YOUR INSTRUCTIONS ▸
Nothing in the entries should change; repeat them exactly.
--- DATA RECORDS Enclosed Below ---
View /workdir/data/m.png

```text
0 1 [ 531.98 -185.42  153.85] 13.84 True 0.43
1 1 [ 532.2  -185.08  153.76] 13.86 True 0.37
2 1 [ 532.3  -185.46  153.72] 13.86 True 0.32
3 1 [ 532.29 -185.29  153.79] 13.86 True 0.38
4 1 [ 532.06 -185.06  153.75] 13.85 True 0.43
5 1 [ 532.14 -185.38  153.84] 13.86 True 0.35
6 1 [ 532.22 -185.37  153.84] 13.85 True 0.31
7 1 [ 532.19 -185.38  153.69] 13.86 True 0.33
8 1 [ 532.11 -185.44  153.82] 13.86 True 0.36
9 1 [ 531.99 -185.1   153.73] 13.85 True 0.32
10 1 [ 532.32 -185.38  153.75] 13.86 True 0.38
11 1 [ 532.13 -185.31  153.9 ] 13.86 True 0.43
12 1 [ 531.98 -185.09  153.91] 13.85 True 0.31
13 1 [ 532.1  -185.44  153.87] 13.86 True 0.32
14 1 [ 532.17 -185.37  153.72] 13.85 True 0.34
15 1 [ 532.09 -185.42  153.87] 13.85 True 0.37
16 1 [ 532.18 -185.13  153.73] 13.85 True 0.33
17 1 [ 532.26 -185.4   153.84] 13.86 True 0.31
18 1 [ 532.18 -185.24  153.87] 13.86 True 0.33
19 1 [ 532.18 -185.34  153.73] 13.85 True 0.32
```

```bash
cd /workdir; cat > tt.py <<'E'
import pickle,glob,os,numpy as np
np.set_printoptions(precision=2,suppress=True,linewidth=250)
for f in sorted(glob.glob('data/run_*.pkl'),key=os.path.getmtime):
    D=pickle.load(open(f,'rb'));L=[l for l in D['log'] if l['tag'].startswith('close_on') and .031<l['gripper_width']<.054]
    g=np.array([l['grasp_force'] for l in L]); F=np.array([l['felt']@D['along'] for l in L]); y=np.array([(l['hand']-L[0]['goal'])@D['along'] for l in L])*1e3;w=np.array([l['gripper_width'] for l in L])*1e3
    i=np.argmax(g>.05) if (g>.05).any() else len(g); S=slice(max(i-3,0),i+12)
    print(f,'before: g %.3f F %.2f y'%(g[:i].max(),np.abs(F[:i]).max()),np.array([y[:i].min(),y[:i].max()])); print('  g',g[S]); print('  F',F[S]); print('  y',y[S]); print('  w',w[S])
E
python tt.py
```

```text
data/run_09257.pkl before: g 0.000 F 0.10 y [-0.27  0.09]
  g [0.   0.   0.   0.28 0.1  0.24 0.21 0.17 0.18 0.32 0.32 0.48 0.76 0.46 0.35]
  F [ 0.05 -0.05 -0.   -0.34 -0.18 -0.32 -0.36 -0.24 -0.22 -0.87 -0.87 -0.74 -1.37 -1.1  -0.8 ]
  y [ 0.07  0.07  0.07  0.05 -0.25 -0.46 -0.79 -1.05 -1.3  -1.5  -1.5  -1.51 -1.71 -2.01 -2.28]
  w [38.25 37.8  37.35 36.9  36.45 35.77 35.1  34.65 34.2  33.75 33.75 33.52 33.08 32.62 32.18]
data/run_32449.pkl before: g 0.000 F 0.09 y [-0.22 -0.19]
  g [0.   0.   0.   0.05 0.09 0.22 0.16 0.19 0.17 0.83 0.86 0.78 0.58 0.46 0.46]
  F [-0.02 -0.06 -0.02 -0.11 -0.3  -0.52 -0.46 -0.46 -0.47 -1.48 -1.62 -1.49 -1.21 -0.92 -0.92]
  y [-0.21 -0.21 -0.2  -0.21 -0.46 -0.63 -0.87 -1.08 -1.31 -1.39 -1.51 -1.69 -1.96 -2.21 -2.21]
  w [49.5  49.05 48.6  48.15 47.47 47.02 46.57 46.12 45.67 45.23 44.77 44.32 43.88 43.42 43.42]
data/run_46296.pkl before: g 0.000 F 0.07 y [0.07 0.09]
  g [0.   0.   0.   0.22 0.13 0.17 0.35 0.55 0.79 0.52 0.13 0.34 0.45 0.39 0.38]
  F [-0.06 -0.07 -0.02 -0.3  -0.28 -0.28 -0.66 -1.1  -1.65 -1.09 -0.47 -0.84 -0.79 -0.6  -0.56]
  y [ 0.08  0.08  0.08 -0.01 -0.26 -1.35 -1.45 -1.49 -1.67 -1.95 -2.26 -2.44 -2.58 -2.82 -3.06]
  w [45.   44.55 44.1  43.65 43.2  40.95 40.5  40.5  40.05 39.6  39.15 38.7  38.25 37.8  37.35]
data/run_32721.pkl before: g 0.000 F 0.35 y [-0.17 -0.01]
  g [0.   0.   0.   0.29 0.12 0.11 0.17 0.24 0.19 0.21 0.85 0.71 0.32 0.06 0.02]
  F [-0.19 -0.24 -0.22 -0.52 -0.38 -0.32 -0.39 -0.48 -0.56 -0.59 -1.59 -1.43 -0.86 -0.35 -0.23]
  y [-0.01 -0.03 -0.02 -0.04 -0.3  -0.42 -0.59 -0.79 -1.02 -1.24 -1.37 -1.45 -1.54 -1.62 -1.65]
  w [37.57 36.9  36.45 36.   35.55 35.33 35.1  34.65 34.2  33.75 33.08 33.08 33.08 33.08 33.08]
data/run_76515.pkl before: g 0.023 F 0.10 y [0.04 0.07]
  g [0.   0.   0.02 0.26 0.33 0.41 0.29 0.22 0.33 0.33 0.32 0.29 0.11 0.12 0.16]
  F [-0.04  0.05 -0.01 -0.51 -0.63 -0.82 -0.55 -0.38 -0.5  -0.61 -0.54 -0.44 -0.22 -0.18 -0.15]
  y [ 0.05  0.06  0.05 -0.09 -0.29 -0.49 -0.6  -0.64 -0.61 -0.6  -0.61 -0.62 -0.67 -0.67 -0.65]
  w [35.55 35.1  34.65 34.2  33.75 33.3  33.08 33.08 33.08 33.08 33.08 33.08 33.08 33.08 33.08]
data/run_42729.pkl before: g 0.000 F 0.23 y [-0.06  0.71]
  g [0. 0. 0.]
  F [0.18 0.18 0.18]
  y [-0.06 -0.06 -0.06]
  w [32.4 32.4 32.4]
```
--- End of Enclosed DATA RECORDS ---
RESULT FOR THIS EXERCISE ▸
View /workdir/data/m.png

```text
0 1 [ 531.98 -185.42  153.85] 13.84 True 0.43
1 1 [ 532.2  -185.08  153.76] 13.86 True 0.37
2 1 [ 532.3  -185.46  153.72] 13.86 True 0.32
3 1 [ 532.29 -185.29  153.79] 13.86 True 0.38
4 1 [ 532.06 -185.06  153.75] 13.85 True 0.43
5 1 [ 532.14 -185.38  153.84] 13.86 True 0.35
6 1 [ 532.22 -185.37  153.84] 13.85 True 0.31
7 1 [ 532.19 -185.38  153.69] 13.86 True 0.33
8 1 [ 532.11 -185.44  153.82] 13.86 True 0.36
9 1 [ 531.99 -185.1   153.73] 13.85 True 0.32
10 1 [ 532.32 -185.38  153.75] 13.86 True 0.38
11 1 [ 532.13 -185.31  153.9 ] 13.86 True 0.43
12 1 [ 531.98 -185.09  153.91] 13.85 True 0.31
13 1 [ 532.1  -185.44  153.87] 13.86 True 0.32
14 1 [ 532.17 -185.37  153.72] 13.85 True 0.34
15 1 [ 532.09 -185.42  153.87] 13.85 True 0.37
16 1 [ 532.18 -185.13  153.73] 13.85 True 0.33
17 1 [ 532.26 -185.4   153.84] 13.86 True 0.31
18 1 [ 532.18 -185.24  153.87] 13.86 True 0.33
19 1 [ 532.18 -185.34  153.73] 13.85 True 0.32
```

```bash
cd /workdir; cat > tt.py <<'E'
import pickle,glob,os,numpy as np
np.set_printoptions(precision=2,suppress=True,linewidth=250)
for f in sorted(glob.glob('data/run_*.pkl'),key=os.path.getmtime):
    D=pickle.load(open(f,'rb'));L=[l for l in D['log'] if l['tag'].startswith('close_on') and .031<l['gripper_width']<.054]
    g=np.array([l['grasp_force'] for l in L]); F=np.array([l['felt']@D['along'] for l in L]); y=np.array([(l['hand']-L[0]['goal'])@D['along'] for l in L])*1e3;w=np.array([l['gripper_width'] for l in L])*1e3
    i=np.argmax(g>.05) if (g>.05).any() else len(g); S=slice(max(i-3,0),i+12)
    print(f,'before: g %.3f F %.2f y'%(g[:i].max(),np.abs(F[:i]).max()),np.array([y[:i].min(),y[:i].max()])); print('  g',g[S]); print('  F',F[S]); print('  y',y[S]); print('  w',w[S])
E
python tt.py
```

```text
data/run_09257.pkl before: g 0.000 F 0.10 y [-0.27  0.09]
  g [0.   0.   0.   0.28 0.1  0.24 0.21 0.17 0.18 0.32 0.32 0.48 0.76 0.46 0.35]
  F [ 0.05 -0.05 -0.   -0.34 -0.18 -0.32 -0.36 -0.24 -0.22 -0.87 -0.87 -0.74 -1.37 -1.1  -0.8 ]
  y [ 0.07  0.07  0.07  0.05 -0.25 -0.46 -0.79 -1.05 -1.3  -1.5  -1.5  -1.51 -1.71 -2.01 -2.28]
  w [38.25 37.8  37.35 36.9  36.45 35.77 35.1  34.65 34.2  33.75 33.75 33.52 33.08 32.62 32.18]
data/run_32449.pkl before: g 0.000 F 0.09 y [-0.22 -0.19]
  g [0.   0.   0.   0.05 0.09 0.22 0.16 0.19 0.17 0.83 0.86 0.78 0.58 0.46 0.46]
  F [-0.02 -0.06 -0.02 -0.11 -0.3  -0.52 -0.46 -0.46 -0.47 -1.48 -1.62 -1.49 -1.21 -0.92 -0.92]
  y [-0.21 -0.21 -0.2  -0.21 -0.46 -0.63 -0.87 -1.08 -1.31 -1.39 -1.51 -1.69 -1.96 -2.21 -2.21]
  w [49.5  49.05 48.6  48.15 47.47 47.02 46.57 46.12 45.67 45.23 44.77 44.32 43.88 43.42 43.42]
data/run_46296.pkl before: g 0.000 F 0.07 y [0.07 0.09]
  g [0.   0.   0.   0.22 0.13 0.17 0.35 0.55 0.79 0.52 0.13 0.34 0.45 0.39 0.38]
  F [-0.06 -0.07 -0.02 -0.3  -0.28 -0.28 -0.66 -1.1  -1.65 -1.09 -0.47 -0.84 -0.79 -0.6  -0.56]
  y [ 0.08  0.08  0.08 -0.01 -0.26 -1.35 -1.45 -1.49 -1.67 -1.95 -2.26 -2.44 -2.58 -2.82 -3.06]
  w [45.   44.55 44.1  43.65 43.2  40.95 40.5  40.5  40.05 39.6  39.15 38.7  38.25 37.8  37.35]
data/run_32721.pkl before: g 0.000 F 0.35 y [-0.17 -0.01]
  g [0.   0.   0.   0.29 0.12 0.11 0.17 0.24 0.19 0.21 0.85 0.71 0.32 0.06 0.02]
  F [-0.19 -0.24 -0.22 -0.52 -0.38 -0.32 -0.39 -0.48 -0.56 -0.59 -1.59 -1.43 -0.86 -0.35 -0.23]
  y [-0.01 -0.03 -0.02 -0.04 -0.3  -0.42 -0.59 -0.79 -1.02 -1.24 -1.37 -1.45 -1.54 -1.62 -1.65]
  w [37.57 36.9  36.45 36.   35.55 35.33 35.1  34.65 34.2  33.75 33.08 33.08 33.08 33.08 33.08]
data/run_76515.pkl before: g 0.023 F 0.10 y [0.04 0.07]
  g [0.   0.   0.02 0.26 0.33 0.41 0.29 0.22 0.33 0.33 0.32 0.29 0.11 0.12 0.16]
  F [-0.04  0.05 -0.01 -0.51 -0.63 -0.82 -0.55 -0.38 -0.5  -0.61 -0.54 -0.44 -0.22 -0.18 -0.15]
  y [ 0.05  0.06  0.05 -0.09 -0.29 -0.49 -0.6  -0.64 -0.61 -0.6  -0.61 -0.62 -0.67 -0.67 -0.65]
  w [35.55 35.1  34.65 34.2  33.75 33.3  33.08 33.08 33.08 33.08 33.08 33.08 33.08 33.08 33.08]
data/run_42729.pkl before: g 0.000 F 0.23 y [-0.06  0.71]
  g [0. 0. 0.]
  F [0.18 0.18 0.18]
  y [-0.06 -0.06 -0.06]
  w [32.4 32.4 32.4]
```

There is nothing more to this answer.